Future considerations
The panel advocated for expanded clinical implementation of fluorescence imaging and development of laparoscopic-compatible models. Further studies are needed to evaluate outcomes stratified by comorbidities and to establish best practices across surgical settings. A follow-up consensus meeting is planned to review adoption trends and clinical impact.
Conclusion
The panel reached a consensus that fluorescence imaging is a technology that has the potential to improve surgical wound care by introducing objective, real-time bacterial visualization throughout the perioperative continuum (Table 1). Pre-operatively, it may assist with treatment planning, patient education, and interdisciplinary collaboration. Intra-operatively, it has the potential to improve debridement accuracy and graft outcomes, while post-operatively, it enables ongoing monitoring to pre-empt complications. This potentially could reduce the incidence of SSIs, enhancing surgical precision, and supporting antimicrobial stewardship. Fluorescence imaging may address some of the key challenges in modern surgical practice.
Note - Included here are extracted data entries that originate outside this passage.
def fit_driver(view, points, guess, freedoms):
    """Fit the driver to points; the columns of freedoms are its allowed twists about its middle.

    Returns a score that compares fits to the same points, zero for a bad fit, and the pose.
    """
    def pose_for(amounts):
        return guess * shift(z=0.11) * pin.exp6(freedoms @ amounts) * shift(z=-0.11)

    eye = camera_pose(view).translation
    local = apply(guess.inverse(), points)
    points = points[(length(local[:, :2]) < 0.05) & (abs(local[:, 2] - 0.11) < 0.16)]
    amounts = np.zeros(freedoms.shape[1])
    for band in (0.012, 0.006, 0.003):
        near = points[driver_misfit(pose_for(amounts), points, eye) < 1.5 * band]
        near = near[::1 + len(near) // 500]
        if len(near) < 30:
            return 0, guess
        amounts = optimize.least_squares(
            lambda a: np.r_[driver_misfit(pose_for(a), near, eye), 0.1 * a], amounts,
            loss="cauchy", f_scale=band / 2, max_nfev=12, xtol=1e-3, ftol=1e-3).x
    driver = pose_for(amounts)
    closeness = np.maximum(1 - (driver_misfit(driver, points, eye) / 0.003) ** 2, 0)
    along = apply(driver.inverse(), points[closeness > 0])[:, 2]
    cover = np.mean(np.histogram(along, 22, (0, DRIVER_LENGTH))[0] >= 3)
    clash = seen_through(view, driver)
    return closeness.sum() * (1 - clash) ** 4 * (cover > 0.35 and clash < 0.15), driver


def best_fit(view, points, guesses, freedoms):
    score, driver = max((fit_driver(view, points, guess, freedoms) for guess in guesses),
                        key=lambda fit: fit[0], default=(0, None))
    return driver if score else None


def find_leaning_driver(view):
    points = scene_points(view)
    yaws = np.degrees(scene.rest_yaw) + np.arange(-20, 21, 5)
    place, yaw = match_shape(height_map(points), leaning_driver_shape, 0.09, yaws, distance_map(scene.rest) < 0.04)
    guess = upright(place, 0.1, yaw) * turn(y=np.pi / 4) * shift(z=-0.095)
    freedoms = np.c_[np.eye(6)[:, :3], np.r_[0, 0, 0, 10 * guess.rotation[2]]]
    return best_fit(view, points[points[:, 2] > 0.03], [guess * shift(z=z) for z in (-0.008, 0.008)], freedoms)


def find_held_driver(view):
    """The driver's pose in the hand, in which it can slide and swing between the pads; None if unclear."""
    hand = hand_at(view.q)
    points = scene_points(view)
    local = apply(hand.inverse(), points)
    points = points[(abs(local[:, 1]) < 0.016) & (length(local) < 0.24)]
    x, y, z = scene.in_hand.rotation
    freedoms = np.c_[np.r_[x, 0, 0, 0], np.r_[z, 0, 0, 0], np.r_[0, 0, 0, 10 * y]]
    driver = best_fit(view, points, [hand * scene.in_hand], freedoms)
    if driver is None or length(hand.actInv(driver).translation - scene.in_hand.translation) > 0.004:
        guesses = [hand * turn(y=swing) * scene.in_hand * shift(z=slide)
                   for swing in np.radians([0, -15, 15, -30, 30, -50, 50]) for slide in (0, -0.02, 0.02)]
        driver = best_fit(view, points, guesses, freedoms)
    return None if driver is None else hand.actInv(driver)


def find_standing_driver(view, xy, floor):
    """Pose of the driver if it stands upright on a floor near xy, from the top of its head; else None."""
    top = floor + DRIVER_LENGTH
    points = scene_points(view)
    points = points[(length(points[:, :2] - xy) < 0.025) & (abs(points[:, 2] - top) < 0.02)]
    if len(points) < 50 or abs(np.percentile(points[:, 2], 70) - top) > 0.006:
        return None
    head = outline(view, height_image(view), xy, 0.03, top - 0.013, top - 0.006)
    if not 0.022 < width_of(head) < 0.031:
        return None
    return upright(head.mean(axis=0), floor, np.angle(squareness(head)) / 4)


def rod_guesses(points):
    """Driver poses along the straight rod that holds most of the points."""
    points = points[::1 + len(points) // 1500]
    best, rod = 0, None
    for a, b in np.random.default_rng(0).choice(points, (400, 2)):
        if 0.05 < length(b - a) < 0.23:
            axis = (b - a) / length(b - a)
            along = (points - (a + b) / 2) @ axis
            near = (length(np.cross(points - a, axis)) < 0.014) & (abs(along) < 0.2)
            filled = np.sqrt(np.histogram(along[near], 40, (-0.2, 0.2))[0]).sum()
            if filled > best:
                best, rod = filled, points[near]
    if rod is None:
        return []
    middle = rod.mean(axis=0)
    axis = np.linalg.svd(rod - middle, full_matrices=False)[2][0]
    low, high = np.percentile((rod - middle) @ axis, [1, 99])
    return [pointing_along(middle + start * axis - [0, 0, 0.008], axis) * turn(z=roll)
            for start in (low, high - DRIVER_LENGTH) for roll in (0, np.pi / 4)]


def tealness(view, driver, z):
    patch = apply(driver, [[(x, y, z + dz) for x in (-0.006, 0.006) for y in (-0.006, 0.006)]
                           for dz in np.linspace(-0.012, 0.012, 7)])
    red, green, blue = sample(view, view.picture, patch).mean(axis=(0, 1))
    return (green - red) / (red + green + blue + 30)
TABLE 1 Summary of consensus statements
| Statement 1 | Fluorescence imaging should be incorporated into pre-operative assessment to objectively identify wounds with elevated bacterial burden, enabling risk stratification, tailored protocol planning, patient education, and interdisciplinary collaboration. |
| Statement 2 | Real-time use of fluorescence imaging intra-operatively is recommended to confirm an aseptic surgical field and subsequently to improve debridement accuracy, surgical and graft outcomes. |
| Statement 3 | Post-operative fluorescence imaging at early follow-up (1-2 weeks) enables timely detection of subclinical bacterial burden, facilitates monitoring of therapeutic response, and supports escalation protocols thereby enhancing early intervention and reducing the risk of surgical site infections. |
The authors anticipate more specialties may integrate fluorescence imaging into their workflows, and the evidence base will grow, strengthening its role as a standard adjunct in surgical management. Future developments, including laparoscopic and robotic-compatible imaging platforms, will further expand its utility in minimally invasive and complex surgical procedures. Given its cost-effectiveness, ease of use, and growing body of supportive evidence, the MolecuLight imaging device and similar tools are poised to redefine best practices in surgical wound care.